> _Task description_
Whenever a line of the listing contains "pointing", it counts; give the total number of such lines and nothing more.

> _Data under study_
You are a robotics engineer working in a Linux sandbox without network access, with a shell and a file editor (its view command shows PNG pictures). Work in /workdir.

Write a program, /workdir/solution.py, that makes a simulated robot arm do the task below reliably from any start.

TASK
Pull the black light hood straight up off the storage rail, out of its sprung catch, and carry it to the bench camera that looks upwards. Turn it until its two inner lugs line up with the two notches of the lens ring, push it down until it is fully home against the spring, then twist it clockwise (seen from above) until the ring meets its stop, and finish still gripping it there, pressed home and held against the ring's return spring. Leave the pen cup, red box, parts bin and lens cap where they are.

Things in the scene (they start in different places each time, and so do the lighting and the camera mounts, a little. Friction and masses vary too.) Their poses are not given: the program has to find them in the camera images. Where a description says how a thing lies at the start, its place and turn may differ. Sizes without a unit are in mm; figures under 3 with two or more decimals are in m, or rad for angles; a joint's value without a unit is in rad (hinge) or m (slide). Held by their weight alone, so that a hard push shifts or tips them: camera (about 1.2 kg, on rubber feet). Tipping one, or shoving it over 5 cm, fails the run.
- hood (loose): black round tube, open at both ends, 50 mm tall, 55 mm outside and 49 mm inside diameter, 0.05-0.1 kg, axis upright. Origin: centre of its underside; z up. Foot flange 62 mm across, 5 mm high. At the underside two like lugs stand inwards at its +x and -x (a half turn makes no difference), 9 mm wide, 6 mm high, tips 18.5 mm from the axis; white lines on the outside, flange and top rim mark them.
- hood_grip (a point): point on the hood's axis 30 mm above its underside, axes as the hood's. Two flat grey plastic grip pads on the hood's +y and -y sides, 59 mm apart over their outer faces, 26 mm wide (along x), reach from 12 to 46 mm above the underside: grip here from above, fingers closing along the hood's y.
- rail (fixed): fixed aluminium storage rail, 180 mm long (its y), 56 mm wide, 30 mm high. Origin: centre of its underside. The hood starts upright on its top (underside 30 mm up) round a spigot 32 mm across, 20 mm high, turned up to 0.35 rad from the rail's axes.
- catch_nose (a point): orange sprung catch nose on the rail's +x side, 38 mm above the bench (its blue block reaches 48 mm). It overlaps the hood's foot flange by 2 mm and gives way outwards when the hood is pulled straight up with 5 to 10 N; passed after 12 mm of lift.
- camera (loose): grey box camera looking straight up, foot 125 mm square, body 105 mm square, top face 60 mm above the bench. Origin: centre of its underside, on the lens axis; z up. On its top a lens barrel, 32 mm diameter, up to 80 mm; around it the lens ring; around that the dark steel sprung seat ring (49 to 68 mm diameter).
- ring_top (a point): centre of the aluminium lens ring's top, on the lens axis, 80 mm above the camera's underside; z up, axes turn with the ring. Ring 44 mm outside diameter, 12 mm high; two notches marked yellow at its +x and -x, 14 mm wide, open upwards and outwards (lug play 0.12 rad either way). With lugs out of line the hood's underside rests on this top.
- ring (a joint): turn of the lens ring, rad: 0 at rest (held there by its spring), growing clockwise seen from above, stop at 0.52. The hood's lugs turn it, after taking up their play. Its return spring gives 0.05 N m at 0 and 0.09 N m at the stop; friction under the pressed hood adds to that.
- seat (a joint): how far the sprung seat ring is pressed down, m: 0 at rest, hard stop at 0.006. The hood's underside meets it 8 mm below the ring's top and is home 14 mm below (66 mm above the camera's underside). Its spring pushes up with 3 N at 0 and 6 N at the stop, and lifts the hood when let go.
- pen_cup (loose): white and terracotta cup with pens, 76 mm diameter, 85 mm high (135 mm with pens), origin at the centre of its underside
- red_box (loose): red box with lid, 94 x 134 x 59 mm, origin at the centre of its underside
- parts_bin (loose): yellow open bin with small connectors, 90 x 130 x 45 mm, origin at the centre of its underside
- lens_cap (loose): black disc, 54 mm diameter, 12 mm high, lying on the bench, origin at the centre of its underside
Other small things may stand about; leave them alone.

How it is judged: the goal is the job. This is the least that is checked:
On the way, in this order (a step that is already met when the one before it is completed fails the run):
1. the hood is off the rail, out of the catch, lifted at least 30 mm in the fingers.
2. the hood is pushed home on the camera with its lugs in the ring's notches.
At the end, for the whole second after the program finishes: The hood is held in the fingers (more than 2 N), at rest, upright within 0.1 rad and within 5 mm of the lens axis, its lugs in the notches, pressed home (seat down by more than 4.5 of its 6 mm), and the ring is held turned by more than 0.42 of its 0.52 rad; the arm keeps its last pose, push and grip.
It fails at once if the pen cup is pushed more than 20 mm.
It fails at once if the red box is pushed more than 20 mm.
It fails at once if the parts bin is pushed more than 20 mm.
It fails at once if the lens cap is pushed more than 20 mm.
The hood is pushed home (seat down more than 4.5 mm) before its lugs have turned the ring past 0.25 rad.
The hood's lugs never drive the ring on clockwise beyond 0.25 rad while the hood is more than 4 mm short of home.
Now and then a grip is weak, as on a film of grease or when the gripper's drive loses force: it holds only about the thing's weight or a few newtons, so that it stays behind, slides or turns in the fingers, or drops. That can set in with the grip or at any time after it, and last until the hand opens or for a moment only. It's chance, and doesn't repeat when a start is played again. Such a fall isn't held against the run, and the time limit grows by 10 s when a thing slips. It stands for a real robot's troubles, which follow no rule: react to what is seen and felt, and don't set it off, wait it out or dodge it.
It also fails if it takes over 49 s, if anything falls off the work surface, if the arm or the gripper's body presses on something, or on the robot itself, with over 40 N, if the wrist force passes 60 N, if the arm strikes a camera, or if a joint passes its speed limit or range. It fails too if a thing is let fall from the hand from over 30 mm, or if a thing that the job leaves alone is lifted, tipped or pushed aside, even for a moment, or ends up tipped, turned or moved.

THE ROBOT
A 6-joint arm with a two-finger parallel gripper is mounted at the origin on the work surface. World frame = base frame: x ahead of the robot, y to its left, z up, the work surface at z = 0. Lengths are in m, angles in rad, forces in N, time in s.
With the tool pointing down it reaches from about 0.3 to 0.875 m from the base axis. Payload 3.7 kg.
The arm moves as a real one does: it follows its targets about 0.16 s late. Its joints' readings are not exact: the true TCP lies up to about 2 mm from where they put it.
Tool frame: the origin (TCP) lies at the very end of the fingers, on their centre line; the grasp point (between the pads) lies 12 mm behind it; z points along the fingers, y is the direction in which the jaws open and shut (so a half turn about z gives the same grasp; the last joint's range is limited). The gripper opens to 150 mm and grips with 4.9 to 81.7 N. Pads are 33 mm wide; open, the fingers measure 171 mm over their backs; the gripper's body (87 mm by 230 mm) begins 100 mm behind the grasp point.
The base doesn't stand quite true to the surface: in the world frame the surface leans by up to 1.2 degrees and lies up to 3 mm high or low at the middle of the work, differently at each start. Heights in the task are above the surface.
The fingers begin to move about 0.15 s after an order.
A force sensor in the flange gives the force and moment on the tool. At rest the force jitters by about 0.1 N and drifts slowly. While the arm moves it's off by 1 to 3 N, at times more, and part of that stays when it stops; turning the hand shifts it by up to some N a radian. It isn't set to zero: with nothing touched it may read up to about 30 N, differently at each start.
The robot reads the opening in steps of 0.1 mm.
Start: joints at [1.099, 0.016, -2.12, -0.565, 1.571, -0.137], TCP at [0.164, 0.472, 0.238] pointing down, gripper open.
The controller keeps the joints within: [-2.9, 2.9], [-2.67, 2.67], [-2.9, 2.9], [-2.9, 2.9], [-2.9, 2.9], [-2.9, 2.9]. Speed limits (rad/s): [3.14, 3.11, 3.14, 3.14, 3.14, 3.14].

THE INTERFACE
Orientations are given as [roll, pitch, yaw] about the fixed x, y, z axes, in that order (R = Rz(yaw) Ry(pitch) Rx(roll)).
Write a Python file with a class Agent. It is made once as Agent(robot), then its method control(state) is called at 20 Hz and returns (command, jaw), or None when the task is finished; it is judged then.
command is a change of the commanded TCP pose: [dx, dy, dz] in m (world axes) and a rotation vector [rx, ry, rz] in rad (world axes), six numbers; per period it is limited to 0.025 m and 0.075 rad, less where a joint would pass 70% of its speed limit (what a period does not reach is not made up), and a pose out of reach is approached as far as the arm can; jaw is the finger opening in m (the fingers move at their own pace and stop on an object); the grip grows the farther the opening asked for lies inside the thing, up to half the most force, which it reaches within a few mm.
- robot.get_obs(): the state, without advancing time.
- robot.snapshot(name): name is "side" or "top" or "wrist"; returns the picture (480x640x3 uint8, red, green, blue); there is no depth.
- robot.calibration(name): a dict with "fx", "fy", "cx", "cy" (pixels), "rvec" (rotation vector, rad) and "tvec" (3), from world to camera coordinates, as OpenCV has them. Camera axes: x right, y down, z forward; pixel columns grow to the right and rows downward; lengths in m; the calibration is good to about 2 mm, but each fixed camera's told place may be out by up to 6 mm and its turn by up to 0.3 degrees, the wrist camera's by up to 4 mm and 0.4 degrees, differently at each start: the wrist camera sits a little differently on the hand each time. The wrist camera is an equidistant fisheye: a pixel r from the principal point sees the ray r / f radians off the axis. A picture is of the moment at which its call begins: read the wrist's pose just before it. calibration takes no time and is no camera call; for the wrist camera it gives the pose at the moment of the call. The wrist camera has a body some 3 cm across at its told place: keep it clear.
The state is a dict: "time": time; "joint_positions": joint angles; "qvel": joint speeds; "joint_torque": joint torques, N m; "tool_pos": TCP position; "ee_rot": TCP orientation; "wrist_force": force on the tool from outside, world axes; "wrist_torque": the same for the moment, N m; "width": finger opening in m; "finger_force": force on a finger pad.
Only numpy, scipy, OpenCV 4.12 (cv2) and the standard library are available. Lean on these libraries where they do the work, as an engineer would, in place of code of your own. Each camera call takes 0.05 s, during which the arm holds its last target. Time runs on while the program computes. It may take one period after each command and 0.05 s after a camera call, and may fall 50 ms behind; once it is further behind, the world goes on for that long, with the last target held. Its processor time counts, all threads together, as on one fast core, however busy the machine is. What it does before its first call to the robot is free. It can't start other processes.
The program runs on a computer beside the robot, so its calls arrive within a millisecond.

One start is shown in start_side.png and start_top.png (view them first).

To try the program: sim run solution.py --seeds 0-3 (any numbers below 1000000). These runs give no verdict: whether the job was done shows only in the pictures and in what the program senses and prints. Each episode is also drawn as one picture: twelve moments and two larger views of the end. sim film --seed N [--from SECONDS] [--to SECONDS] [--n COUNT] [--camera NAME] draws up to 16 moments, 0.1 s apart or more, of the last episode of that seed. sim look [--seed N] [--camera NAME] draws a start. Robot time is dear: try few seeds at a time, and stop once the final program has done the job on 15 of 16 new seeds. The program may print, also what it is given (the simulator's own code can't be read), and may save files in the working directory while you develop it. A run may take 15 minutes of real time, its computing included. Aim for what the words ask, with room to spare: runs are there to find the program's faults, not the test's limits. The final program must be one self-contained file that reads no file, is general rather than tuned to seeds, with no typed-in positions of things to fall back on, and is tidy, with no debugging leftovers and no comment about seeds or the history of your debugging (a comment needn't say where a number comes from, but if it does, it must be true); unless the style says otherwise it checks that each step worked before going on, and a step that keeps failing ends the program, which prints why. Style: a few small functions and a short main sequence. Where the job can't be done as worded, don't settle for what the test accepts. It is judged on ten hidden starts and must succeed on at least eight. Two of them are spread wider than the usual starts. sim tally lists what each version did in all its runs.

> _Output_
2